Scientific Abstract
Proposal No. IBD-0250
Principal Investigator: Thaddeus S. Stappenbeck, M.D., Ph.D.
Applicant Organization: Washington University (St. Louis, Missouri, U.S.A.)
Project Title: Identification of colitogenic bacteria in an antibiotic-responsive model of fulminant ulcerative colitis
Period of Award: September 1, 2008 – February 28, 2011
Multiple genetic hits to the host immune system may contribute to the susceptibility and severity of IBD. Several genetic mouse models that re-capitulate some aspects of human IBD have utilized a single gene defect to induce colitis. We hypothesized that multiple genetic hits to the regulatory machinery that normally inhibits immune activation in the intestine would generate more severe, reproducible pathology that would mimic either ulcerative colitis or Crohn’s disease. Therefore, we generated a novel mouse line (dnKO) that possessed defects in both TGFβRII and IL-10R2 signaling. These mice rapidly and reproducibly developed a disease resembling fulminant human ulcerative colitis that was quite distinct from the much longer and more variable course of pathology observed previously in mice possessing only single defects. Pathogenesis was driven by uncontrolled production of pro-inflammatory cytokines resulting in large part from T cell activation. The disease process could be partially ameliorated by administration of antibodies against IFNγ and TNFα.

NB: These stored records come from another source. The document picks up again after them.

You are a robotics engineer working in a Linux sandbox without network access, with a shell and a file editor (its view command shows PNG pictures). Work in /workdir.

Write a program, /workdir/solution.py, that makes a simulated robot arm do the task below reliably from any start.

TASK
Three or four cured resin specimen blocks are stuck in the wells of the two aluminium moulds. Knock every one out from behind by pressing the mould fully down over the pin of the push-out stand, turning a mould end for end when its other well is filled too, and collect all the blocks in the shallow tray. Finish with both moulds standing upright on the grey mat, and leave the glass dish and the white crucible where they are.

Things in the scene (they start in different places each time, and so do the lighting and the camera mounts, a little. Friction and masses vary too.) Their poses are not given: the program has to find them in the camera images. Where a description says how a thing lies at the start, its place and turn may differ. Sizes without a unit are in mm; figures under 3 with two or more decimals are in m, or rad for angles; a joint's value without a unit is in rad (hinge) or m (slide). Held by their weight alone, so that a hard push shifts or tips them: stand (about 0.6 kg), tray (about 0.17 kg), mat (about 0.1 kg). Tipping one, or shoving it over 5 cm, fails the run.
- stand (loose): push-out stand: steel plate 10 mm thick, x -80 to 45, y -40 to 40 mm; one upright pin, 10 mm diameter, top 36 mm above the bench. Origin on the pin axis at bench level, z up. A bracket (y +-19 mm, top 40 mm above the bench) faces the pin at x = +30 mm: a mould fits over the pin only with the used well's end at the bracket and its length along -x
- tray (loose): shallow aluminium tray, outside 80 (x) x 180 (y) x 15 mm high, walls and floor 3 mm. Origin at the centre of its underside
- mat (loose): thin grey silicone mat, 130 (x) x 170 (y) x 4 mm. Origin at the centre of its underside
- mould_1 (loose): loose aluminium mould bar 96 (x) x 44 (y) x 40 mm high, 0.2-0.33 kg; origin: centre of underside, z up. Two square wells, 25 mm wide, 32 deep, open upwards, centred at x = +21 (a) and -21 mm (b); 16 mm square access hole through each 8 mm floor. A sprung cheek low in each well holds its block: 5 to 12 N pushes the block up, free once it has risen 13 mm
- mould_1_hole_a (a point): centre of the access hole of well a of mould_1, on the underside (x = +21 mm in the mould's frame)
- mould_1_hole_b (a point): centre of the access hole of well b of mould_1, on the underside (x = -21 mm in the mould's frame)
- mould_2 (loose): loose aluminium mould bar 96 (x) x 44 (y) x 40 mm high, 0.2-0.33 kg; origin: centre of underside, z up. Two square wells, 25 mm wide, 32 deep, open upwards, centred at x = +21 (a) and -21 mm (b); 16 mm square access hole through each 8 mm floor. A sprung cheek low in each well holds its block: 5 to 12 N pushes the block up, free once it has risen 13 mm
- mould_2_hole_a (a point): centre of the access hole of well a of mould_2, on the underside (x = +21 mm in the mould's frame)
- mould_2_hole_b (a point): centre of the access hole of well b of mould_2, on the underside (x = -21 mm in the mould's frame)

Importantly, the disease in dnKO was completely inhibited by a combination of broad spectrum antibiotics (metronidazole and ciprofloxacin). We have further explored the microbial-sensitivity of the colitis that develops in this model and found that metronidazole treatment alone can prevent disease. We have gone on to develop an experimental system whereby the dnKO mice are treated with metronidazole for one week. Treated mice that then have this antibiotic discontinued remain free of disease for several weeks. Conversely, metronidazole-treated dnKO mice that are colonized with whole cecal contents (i.e., representation of the entire microbiota of a WT mouse). This result is consistent with an indigenous, metronidazole-sensitive microbe (or microbes) that trigger fulminant colitis in this sensitized host (the dnKO mouse). We propose to utilize this completely penetrant, fast-acting experimental system to determine the microbial factors that induce immune activation and discover the indigenous microbes that can cause disease. Our goal is to then apply these results to human patients with pouchitis (a form of IBD that is sensitive to metronidazole and ciprofloxacin).